= Marie Killick =

English audio engineer (1914–1964)

Marie Louise Killick (in some sources Maria, 1914–1964; née Benson) was an English audio engineer who patented the truncated-tip sapphire stylus in 1945 for playing gramophone records. The tradename of her invention was Sapphox.

== Early life ==
Killick's father, John, was an engineer. He trained her in precision engineering as a young girl. Killick studied sound recording in Antwerp.

== Inventions ==
During World War II, she worked for the army making sound equipment (steel cutters for master recordings on wax discs). She borrowed £300 from a bank to start a business producing more and was awarded a contract with the War Office. She made cutters for recordings on the battlefields and designed a portable recorder for them to use.

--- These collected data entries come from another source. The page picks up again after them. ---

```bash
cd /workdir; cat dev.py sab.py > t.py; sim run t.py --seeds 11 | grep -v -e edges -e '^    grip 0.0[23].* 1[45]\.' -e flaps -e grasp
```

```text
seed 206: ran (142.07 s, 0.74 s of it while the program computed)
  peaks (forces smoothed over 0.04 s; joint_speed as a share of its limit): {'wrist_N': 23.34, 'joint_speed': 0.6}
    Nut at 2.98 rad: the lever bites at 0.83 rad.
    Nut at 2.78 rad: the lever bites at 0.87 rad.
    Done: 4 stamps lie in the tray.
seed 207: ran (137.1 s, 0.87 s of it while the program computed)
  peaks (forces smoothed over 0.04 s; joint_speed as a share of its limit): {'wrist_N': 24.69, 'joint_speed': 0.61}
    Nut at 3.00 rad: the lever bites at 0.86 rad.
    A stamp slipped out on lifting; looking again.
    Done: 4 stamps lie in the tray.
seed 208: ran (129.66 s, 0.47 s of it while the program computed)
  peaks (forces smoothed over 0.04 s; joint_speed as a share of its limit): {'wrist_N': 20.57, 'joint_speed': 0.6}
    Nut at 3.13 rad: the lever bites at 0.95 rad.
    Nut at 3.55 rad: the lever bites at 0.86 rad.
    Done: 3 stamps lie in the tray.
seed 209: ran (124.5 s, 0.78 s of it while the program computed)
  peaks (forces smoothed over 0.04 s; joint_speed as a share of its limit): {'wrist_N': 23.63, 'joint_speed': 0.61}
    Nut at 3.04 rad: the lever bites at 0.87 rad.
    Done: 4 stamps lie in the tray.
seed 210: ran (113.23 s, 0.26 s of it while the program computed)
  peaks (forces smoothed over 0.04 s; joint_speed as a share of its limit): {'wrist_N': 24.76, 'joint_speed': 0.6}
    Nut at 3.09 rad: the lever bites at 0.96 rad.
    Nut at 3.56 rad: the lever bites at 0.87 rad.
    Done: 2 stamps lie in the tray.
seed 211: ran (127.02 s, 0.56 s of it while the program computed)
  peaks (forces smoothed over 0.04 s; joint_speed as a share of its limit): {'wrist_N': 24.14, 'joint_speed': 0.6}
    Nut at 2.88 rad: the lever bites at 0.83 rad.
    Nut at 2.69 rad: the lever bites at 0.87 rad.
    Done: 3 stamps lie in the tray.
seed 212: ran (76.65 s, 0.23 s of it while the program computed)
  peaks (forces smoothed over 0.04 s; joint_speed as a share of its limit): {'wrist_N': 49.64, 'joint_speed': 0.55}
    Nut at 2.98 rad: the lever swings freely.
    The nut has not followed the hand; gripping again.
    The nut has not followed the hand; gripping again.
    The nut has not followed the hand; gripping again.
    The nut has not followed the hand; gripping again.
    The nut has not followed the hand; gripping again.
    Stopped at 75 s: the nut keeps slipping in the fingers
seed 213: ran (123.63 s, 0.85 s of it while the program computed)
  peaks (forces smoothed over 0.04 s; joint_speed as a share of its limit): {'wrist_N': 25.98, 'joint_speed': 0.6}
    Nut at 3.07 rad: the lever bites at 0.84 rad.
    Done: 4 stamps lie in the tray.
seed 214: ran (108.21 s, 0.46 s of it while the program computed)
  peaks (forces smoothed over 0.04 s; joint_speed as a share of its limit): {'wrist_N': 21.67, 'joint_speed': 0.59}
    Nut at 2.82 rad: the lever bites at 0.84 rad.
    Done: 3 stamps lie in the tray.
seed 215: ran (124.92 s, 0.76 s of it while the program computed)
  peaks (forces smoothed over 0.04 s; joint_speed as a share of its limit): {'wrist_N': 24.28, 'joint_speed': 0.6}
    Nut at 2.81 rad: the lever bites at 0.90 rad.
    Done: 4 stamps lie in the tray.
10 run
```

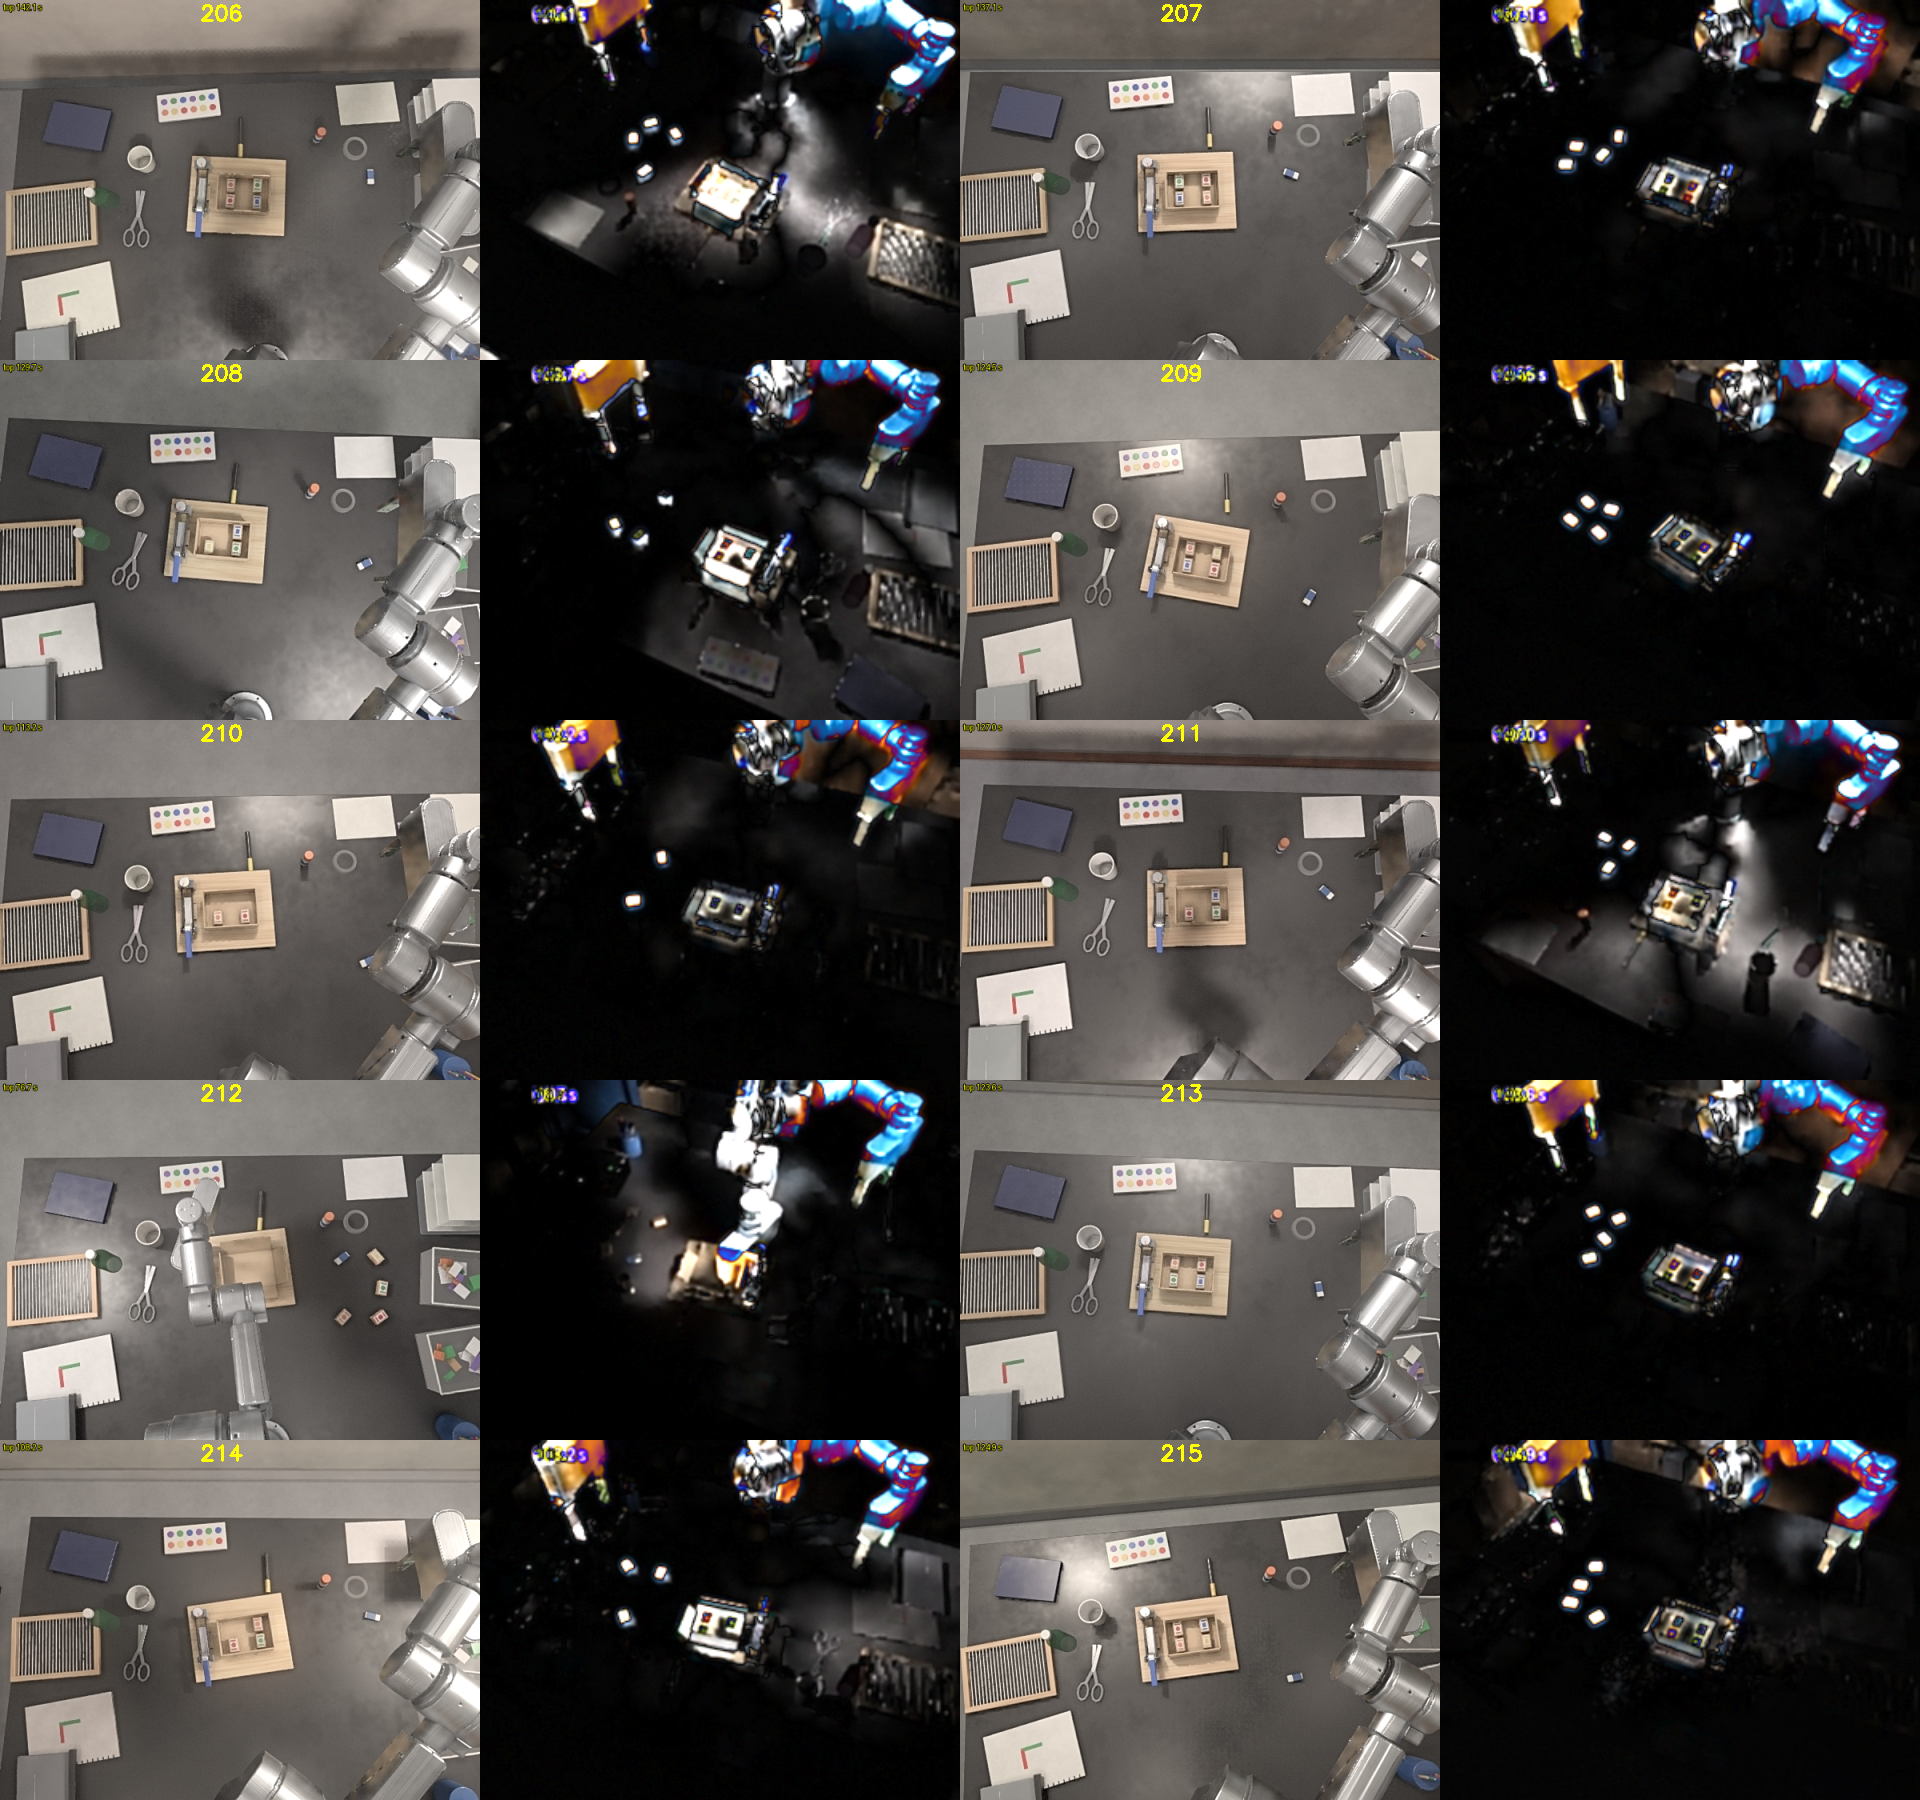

At the time, recordings were played with steel needles that could destroy the record. Killick invented a stylus using a sapphire or diamond gemstone. Her stylus had better sound quality and did not damage the record because it would ride the sides of the record groove, not the bottom. She filed her patent application on 25 October 1945 and was granted a full Letters Patent, No. 603,606 on 18 June 1948.

Her stylus was marketed under the name Sapphox and was manufactured in London.

Decca offered her £750,000 for her rights to the patent but she refused. Killick invented a machine which produced 10,000 units a week. In 1945, she filed a patent for her Sapphire Lapping Machine.

In 1949 Marie received a letter from Circuits Management Association Ltd praising the outstanding sound quality of Sapphox. The management placed Sapphox in their Odeon cinema in Leicester Square in London and, during the six month run of the film Hamlet, they used Sapphox on the two sets of records played during the interval of the film. The quality of the sound was such they were going to use Sapphox in all their cinemas as new installations were made.

The business was doing so well she had a private secretary, large house and a governess for her children but three years later she went out of business.

== Patent infringement ==
In 1953, Killian was involved with a lawsuit against Pye Ltd. (Killick v Pye Ltd) for their infringement of her patent. They had created a style called the Universal Stylus, an infringement on her Letters Patent. Killick won the suit in the High Court of Justice 1957. Pye Radio appealed but the judgement of the lower court, that they had infringed, was upheld in 1958. However, her bankruptcy in the following year prevented her from profiting from the outcome which could have been in the millions.

She died in Guildford, Surrey, England, at age 49, with no money and homeless.

== Personal life ==
Marie had four children. Her daughter, Cynthia, has written a book about her mother's experience, including how she was kidnapped and forced to live in a builder's yard with her children as a result of tactics used to try to scare her from continuing her legal fight against Pye.